Этот простой вопрос привел Гену в некоторое замешательство, но конфузился он недолго.
– Фамилия у меня Шаверин, – поводив из стороны в сторону осовевшими глазами, проговорил он. – Мы так с Верой договорились. Чтоб каждый оставался при своей фамилии. И она согласилась. Потому что жили мы с ней душа в душу. Просто как два голубка жили.
Гена еще долго бормотал что-то про счастливую супружескую жизнь, но Гуров был уже далеко. Он быстрым шагом продвигался среди могил, на ходу обдумывая, что должен сейчас предпринять в связи с новыми появившимися фактами.

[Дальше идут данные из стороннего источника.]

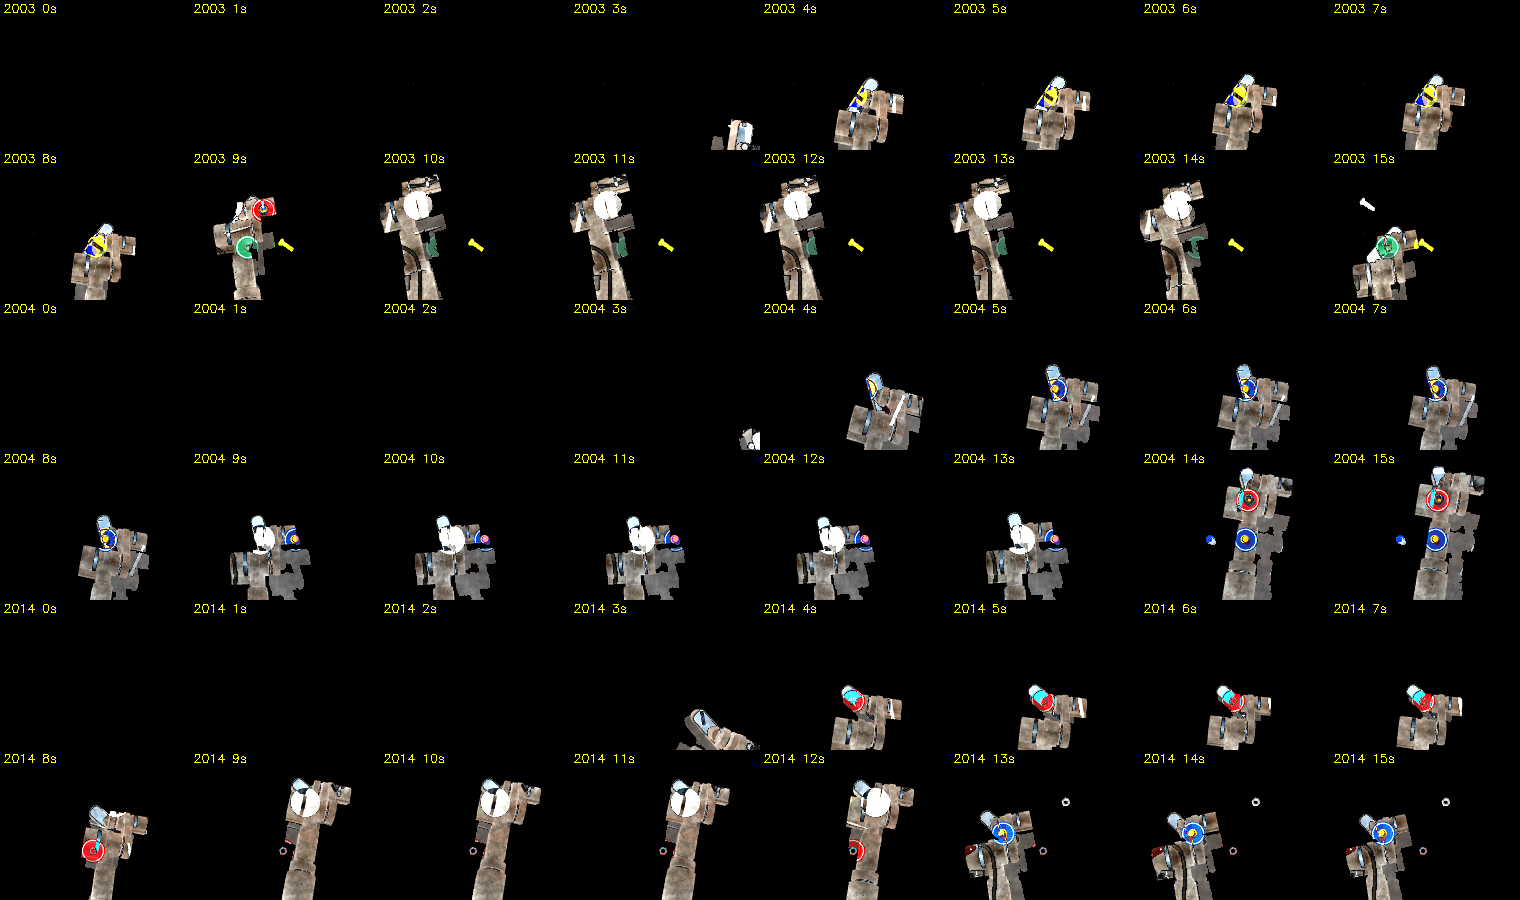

«Для начала надо разослать запросы в роддома, – мысленно перечислял Лев. – Самому ездить бессмысленно, никто не гарантирует, что Вера делала этот аборт именно в своей районной поликлинике. Нет гарантии даже, что она делала его официально. Собственно, нет даже гарантии, что она его вообще делала. Этот Гена, похоже, мастер сочинять сказки. Но запросы послать нужно. Это первое. Во-вторых, вплотную заняться Косым. Кто бы ни был заказчиком этого преступления, исполнители – явно его люди. Что за тип этот мосластый? Судя по намекам, которые он делал в разговоре с Косым, он вполне может быть причастен. Если Седова привезли на кладбище уже мертвым, здесь явно работал не один человек. Да даже если живым… Рыть могилу, закапывать, стоять «на стреме» – одному сложно делать все это сразу. Значит, вторым пунктом у нас идет Косой».

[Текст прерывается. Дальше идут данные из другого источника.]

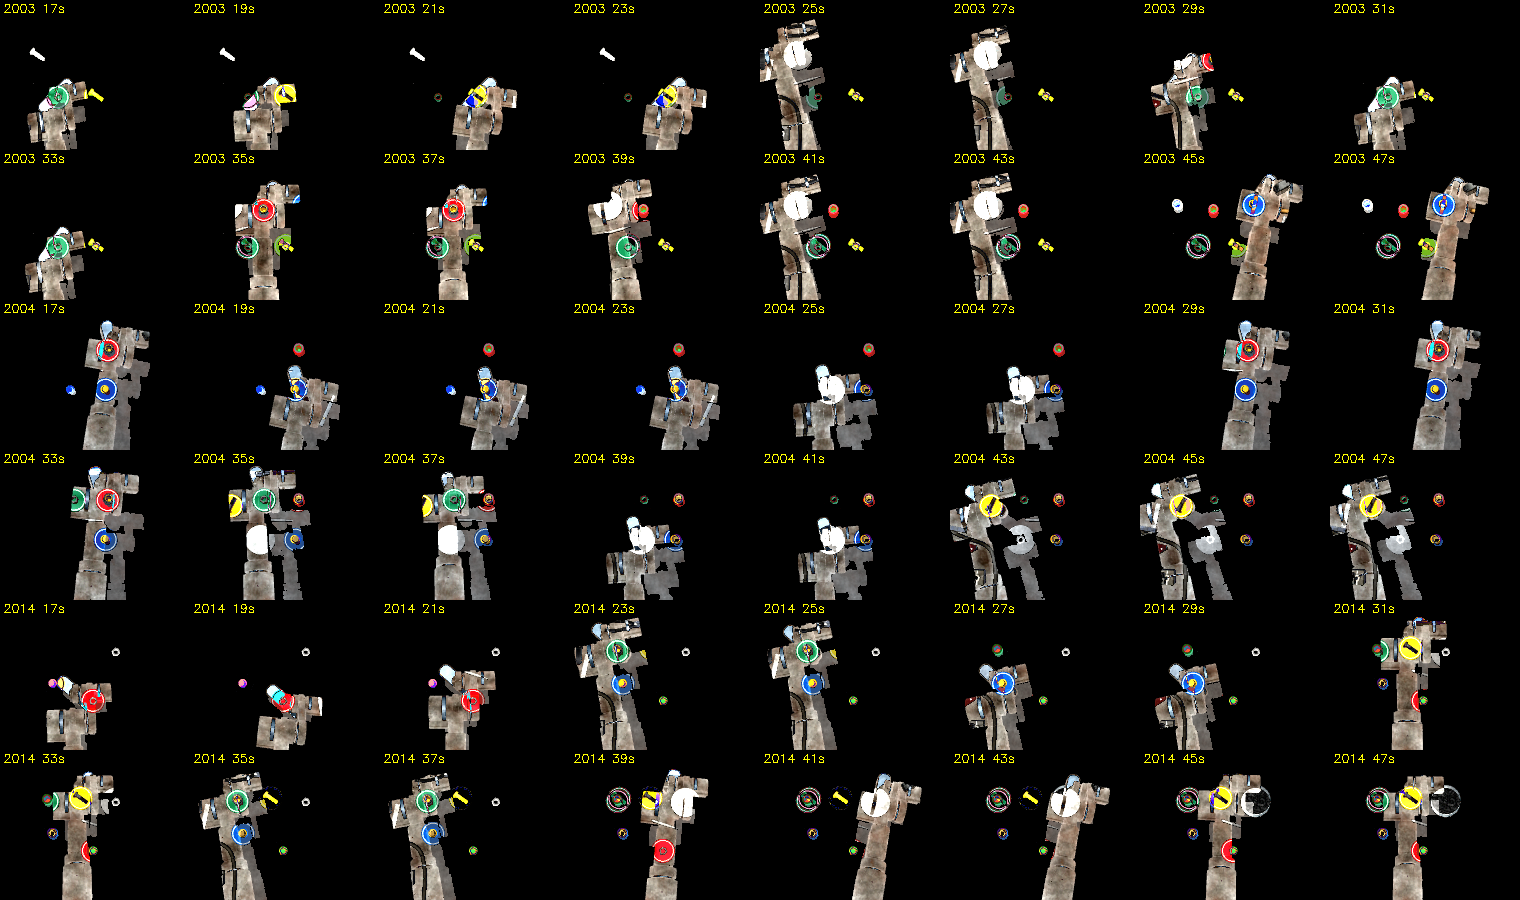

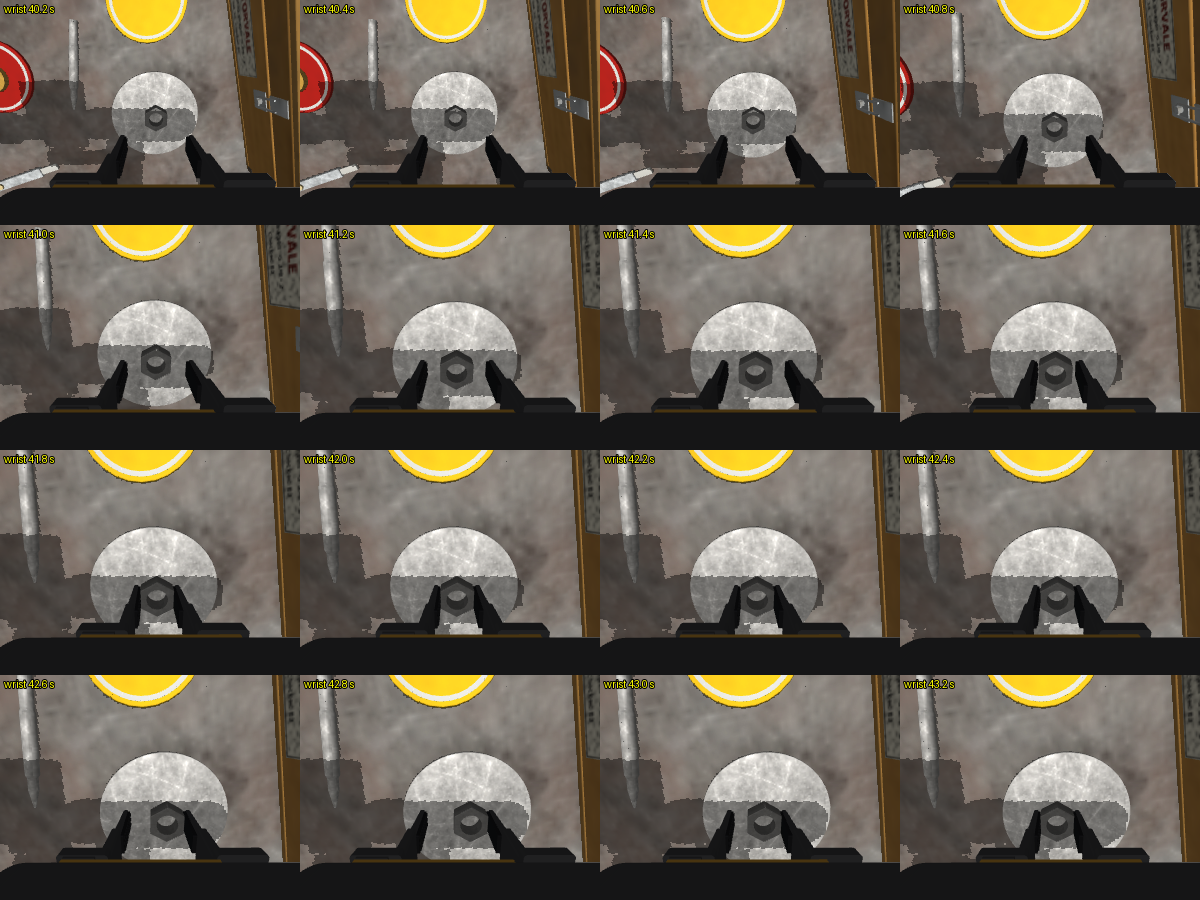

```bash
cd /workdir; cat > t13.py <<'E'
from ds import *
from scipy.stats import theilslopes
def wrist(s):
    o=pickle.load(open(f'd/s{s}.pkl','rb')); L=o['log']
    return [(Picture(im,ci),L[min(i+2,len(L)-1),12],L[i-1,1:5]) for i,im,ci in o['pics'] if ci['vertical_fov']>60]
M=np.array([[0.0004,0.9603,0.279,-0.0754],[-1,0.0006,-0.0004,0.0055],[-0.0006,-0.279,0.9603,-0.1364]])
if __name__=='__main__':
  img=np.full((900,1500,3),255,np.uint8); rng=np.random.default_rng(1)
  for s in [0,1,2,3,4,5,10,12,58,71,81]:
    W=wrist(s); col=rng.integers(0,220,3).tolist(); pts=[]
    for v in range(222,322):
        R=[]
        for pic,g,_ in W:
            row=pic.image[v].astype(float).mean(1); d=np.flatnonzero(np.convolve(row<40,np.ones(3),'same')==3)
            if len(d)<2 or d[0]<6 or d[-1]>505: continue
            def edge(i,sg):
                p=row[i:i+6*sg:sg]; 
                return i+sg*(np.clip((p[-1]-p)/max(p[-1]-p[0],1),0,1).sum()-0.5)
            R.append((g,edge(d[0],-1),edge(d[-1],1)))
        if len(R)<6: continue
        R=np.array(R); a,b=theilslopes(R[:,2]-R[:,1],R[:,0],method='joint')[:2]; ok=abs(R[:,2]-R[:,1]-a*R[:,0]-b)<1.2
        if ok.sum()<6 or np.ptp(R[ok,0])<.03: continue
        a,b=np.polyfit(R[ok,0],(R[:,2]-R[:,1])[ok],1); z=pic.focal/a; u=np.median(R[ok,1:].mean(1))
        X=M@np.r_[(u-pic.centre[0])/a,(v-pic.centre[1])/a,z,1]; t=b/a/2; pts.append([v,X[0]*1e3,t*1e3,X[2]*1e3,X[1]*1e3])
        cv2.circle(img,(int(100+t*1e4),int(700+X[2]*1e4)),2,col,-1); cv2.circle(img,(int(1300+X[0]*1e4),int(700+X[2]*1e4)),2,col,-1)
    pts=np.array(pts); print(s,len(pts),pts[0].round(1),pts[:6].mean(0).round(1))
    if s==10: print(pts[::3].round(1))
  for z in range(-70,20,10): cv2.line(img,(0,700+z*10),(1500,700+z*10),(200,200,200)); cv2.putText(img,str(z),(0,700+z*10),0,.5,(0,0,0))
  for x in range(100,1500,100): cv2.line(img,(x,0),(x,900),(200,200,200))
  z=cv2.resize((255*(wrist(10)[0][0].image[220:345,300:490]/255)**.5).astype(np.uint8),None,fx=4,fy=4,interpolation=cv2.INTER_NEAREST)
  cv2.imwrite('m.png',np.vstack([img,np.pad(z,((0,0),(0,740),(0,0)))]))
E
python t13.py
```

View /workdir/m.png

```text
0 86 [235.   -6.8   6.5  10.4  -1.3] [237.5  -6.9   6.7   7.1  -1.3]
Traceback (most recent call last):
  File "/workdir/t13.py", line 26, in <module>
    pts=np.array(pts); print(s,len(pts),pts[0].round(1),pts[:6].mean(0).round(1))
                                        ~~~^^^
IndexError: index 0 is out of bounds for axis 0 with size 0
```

Размышляя о том, на какие рычаги следует давить, чтобы получить нужный результат, Гуров мысленно перебирал тех, с кем имело бы смысл «поработать», и, с какой бы стороны он ни подошел, итоговой фигурой всегда оказывался Косычев. К нему вели все нити. В самом тесном контакте с ним работали непосредственные исполнители, к нему должен был обратиться Арутюнов, если именно он выступал в этом деле как заказчик, не говоря уже о том случае, если заказчиком был сам Косой.
«Определить его «в санаторий» да подержать, пока не созреет? – оценивал он варианты. – А тем временем и «шестерки», возможно, о чем-нибудь интересном проговорятся. Узнают, что «главный» их на нарах, разволнуются, да и развяжут языки. Особенно если будут знать, что рядом все свои и никто их не подслушивает».

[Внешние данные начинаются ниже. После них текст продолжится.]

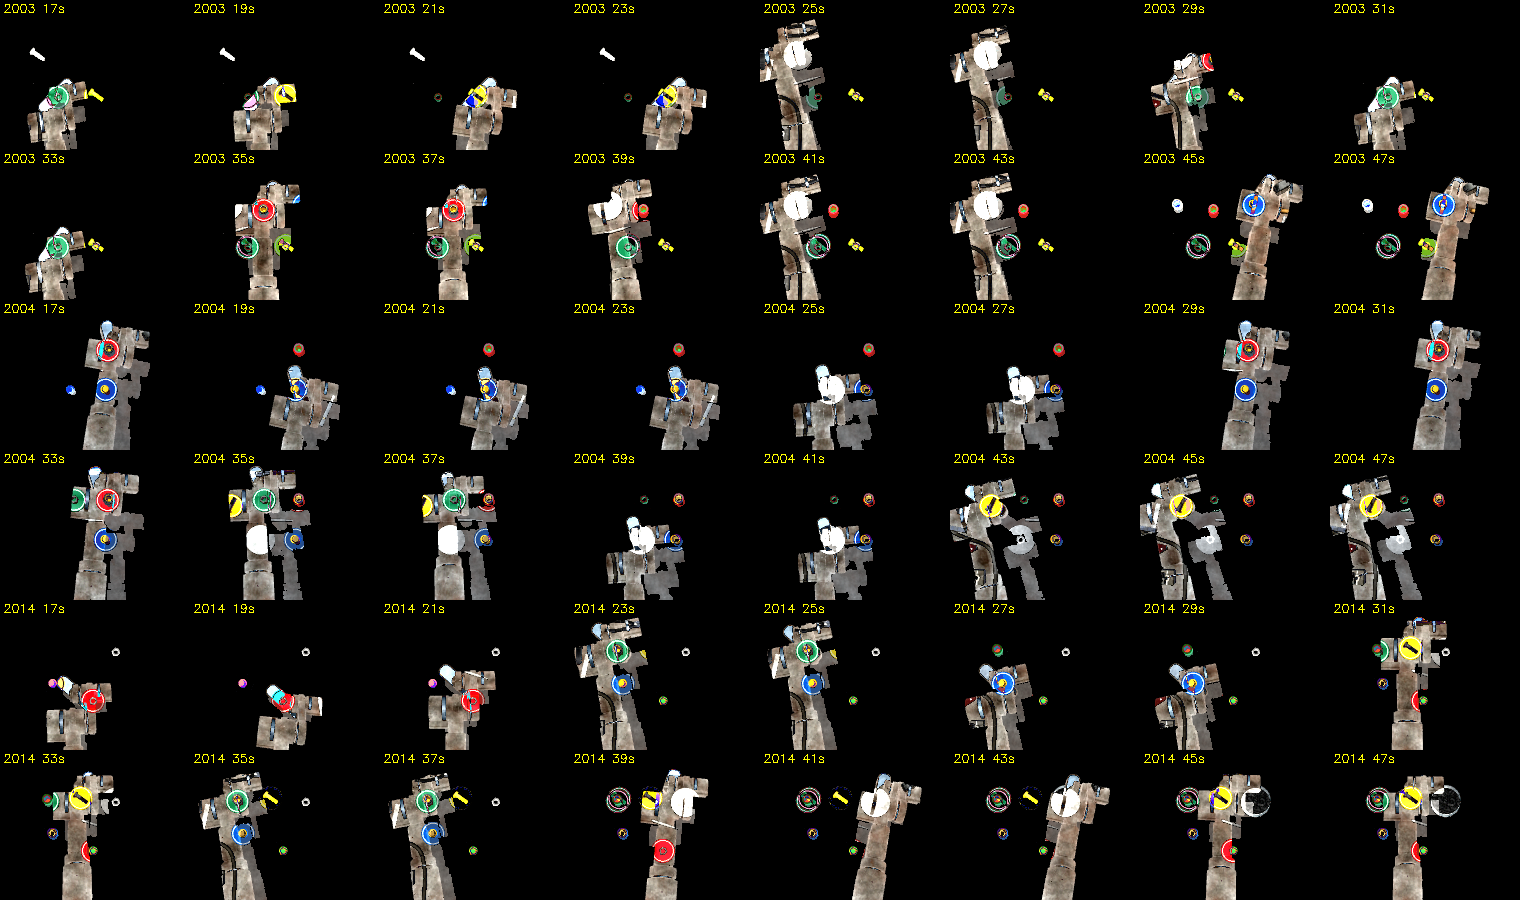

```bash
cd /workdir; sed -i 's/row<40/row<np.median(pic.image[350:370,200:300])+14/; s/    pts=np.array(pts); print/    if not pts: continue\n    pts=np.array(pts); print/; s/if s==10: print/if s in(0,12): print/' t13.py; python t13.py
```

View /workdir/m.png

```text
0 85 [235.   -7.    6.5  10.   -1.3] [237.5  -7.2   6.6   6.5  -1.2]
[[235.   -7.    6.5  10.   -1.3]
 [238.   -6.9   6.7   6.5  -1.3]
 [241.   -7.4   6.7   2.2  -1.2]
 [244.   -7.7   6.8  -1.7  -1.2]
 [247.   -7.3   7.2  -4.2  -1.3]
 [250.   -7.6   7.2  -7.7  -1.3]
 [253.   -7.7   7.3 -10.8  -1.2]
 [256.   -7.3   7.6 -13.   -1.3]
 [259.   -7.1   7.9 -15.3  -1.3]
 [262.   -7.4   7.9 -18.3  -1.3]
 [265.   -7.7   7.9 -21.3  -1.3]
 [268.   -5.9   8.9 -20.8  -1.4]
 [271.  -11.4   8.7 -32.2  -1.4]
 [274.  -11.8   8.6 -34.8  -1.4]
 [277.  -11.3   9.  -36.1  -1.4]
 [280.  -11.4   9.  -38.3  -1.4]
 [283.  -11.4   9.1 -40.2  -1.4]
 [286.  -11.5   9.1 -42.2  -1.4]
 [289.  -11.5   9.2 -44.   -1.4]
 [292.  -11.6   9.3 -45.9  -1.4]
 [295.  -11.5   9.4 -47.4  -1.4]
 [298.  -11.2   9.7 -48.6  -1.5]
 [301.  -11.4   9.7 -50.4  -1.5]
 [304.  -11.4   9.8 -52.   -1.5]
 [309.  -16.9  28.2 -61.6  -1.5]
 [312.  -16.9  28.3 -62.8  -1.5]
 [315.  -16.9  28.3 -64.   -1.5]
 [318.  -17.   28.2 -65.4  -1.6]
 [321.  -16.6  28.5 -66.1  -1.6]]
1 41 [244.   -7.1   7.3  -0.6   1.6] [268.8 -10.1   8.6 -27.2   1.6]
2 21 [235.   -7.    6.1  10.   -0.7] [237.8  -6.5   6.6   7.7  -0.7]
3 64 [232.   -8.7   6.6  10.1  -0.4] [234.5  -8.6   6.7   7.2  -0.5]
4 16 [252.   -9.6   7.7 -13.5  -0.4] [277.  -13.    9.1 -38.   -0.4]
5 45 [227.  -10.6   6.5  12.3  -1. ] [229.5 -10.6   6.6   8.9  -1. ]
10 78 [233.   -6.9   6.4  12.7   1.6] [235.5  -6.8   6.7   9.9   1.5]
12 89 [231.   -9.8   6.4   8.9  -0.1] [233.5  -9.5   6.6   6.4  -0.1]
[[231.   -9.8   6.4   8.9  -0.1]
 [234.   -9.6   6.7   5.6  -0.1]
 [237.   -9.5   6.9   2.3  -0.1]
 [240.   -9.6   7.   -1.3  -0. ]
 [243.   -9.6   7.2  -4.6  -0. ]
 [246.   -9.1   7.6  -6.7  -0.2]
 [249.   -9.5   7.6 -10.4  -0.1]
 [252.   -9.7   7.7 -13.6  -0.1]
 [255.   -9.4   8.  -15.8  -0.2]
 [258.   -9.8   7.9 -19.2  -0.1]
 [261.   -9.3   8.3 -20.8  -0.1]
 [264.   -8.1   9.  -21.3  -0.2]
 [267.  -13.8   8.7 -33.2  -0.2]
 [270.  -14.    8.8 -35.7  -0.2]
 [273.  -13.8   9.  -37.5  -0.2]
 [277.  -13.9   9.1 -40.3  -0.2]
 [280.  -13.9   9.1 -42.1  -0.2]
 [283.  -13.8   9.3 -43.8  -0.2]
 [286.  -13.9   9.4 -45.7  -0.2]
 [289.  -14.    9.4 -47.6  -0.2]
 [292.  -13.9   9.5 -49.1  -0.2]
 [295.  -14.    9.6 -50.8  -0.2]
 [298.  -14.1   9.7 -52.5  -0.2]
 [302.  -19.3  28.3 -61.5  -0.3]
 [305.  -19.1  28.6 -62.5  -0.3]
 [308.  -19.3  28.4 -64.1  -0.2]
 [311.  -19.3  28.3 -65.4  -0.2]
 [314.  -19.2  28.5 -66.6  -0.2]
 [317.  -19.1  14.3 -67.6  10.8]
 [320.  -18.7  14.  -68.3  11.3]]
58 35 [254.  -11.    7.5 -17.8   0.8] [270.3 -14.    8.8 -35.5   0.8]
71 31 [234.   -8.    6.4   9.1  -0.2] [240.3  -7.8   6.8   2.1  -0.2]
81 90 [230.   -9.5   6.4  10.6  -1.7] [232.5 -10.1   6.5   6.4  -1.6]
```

Мысль показалась ему интересной, и, дойдя до машины, Лев снова позвонил Бочкину:
– Еще раз здравствуй, Валера, сегодня у нас с тобой просто бенефис какой-то.
– Что ж, Лев Иванович, я только рад, – ответил Бочкин. – С таким асом, как вы, вместе поработать – это честь.
– Правда? Ловлю на слове. Раз это такая честь, давай попробуем продолжить. У меня тут дело к развязке близится, чтобы его окончательно «закруглить», нужно твое содействие, как представителя местных «органов» и человека, обладающего всей полнотой информации.
– Говорите. Если смогу, сделаю, – коротко отозвался Бочкин.
– Помнится, ты говорил, что Васю задержали в связи с делом об убийстве.
– Да, именно так.
– А нельзя ли в связи с этим делом задержать еще кое-кого?
– То есть… в каком смысле?
– В смысле – задержать по подозрению. Подозрение, это ведь вещь… относительная. Сегодня оно есть, а завтра все измениться может. Зависит от хода следствия, от новых данных… Много от чего.
– То есть… Вы хотите устроить провокацию? – после непродолжительного раздумья спросил Бочкин.
– Именно! Зришь в корень, как говорит один мой знакомый генерал. Нужно ненадолго «закрыть» Косого и… посмотреть, что будет. Ты так хорошо осведомлен о его образе жизни, может, у тебя и «жучки» в стане врага имеются?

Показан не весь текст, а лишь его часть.